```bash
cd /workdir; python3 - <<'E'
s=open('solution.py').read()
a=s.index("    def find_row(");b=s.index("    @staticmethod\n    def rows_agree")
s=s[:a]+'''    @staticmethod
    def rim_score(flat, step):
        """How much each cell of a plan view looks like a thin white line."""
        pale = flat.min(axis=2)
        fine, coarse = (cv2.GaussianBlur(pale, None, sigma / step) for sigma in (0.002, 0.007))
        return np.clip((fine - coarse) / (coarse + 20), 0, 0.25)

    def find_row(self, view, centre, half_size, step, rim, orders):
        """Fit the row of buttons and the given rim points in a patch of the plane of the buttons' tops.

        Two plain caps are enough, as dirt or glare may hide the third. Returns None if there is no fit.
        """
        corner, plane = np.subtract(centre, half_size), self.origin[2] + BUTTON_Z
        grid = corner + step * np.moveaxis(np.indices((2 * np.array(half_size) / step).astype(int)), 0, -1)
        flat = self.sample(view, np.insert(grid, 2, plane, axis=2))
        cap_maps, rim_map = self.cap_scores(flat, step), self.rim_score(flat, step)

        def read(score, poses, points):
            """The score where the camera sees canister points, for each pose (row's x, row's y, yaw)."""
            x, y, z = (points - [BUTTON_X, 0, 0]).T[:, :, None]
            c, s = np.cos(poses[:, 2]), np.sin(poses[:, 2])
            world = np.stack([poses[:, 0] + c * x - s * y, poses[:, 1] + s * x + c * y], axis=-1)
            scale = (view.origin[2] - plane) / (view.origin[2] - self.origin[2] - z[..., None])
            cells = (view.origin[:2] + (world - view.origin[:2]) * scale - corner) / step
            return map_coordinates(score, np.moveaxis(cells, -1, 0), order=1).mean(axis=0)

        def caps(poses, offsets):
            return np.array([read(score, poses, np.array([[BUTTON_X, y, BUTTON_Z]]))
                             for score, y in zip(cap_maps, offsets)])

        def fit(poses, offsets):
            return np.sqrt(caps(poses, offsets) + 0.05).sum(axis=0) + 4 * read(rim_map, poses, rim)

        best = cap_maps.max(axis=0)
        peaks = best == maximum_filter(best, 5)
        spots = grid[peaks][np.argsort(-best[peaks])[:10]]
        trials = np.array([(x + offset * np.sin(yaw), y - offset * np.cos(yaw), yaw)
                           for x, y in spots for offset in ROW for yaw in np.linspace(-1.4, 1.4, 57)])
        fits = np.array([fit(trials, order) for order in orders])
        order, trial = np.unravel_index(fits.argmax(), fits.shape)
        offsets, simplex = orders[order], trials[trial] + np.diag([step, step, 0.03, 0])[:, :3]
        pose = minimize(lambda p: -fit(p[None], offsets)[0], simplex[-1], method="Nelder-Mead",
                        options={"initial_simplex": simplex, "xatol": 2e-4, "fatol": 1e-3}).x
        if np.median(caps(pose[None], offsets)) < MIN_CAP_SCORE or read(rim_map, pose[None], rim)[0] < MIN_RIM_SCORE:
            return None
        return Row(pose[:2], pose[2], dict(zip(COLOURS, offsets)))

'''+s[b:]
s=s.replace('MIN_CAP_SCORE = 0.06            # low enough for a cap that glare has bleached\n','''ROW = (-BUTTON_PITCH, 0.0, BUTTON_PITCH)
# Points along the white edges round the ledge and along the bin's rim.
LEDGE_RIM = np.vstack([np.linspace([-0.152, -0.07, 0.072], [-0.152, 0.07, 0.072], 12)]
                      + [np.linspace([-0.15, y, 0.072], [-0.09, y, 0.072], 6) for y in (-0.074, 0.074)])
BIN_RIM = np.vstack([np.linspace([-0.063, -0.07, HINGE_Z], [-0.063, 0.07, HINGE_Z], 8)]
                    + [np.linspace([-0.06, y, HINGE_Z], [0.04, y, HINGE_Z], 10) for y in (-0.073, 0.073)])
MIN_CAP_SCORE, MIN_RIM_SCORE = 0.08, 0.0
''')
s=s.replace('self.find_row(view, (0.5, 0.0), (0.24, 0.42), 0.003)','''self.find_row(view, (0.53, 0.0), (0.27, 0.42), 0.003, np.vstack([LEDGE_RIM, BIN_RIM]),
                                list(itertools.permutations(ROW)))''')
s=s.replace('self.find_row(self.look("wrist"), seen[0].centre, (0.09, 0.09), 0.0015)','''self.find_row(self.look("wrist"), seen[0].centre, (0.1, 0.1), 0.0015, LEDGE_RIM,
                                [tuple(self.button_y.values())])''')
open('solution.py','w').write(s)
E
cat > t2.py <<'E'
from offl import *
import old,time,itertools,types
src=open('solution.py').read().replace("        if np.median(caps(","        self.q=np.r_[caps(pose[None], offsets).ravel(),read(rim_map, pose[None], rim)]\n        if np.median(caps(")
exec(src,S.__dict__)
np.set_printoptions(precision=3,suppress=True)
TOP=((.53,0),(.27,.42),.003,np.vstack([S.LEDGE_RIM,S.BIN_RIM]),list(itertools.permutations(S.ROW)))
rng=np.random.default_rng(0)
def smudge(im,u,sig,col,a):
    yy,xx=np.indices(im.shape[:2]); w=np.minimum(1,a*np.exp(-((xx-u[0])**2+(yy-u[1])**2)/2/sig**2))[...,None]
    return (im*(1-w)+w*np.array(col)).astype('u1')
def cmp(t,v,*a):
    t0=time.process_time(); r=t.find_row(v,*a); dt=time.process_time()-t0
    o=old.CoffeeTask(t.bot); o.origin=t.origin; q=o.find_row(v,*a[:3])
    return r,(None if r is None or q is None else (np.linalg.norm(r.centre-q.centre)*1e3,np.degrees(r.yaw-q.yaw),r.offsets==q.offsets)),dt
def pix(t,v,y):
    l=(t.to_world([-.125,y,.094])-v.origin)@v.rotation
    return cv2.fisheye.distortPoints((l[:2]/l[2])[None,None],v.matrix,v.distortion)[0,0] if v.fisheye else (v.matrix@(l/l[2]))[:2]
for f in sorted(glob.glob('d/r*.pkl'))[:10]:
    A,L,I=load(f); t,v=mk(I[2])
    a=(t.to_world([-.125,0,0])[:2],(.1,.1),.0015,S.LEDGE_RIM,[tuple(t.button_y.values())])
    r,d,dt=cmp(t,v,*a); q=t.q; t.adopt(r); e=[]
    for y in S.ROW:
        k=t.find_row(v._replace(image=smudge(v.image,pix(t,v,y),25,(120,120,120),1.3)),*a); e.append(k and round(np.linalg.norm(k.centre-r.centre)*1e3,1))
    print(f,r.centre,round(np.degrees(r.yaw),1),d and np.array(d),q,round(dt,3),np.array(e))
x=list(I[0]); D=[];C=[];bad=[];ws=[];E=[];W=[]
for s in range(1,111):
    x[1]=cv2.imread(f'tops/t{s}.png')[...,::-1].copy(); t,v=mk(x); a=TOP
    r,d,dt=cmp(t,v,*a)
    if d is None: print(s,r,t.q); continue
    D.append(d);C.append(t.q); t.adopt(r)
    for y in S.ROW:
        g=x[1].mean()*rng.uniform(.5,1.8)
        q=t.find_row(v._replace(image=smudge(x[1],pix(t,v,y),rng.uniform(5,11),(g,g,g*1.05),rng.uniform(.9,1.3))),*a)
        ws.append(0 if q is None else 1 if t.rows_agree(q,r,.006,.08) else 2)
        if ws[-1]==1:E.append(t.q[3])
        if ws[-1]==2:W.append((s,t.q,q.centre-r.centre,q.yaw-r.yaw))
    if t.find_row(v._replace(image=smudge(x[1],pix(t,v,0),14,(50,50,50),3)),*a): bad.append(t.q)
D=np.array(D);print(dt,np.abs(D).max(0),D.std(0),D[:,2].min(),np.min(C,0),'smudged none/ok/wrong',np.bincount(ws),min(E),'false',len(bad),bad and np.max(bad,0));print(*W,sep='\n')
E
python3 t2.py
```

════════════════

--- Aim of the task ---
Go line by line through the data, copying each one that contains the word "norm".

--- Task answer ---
    return r,(None if r is None or q is None else (np.linalg.norm(r.centre-q.centre)*1e3,np.degrees(r.yaw-q.yaw),r.offsets==q.offsets)),dt
        k=t.find_row(v._replace(image=smudge(v.image,pix(t,v,y),25,(120,120,120),1.3)),*a); e.append(k and round(np.linalg.norm(k.centre-r.centre)*1e3,1))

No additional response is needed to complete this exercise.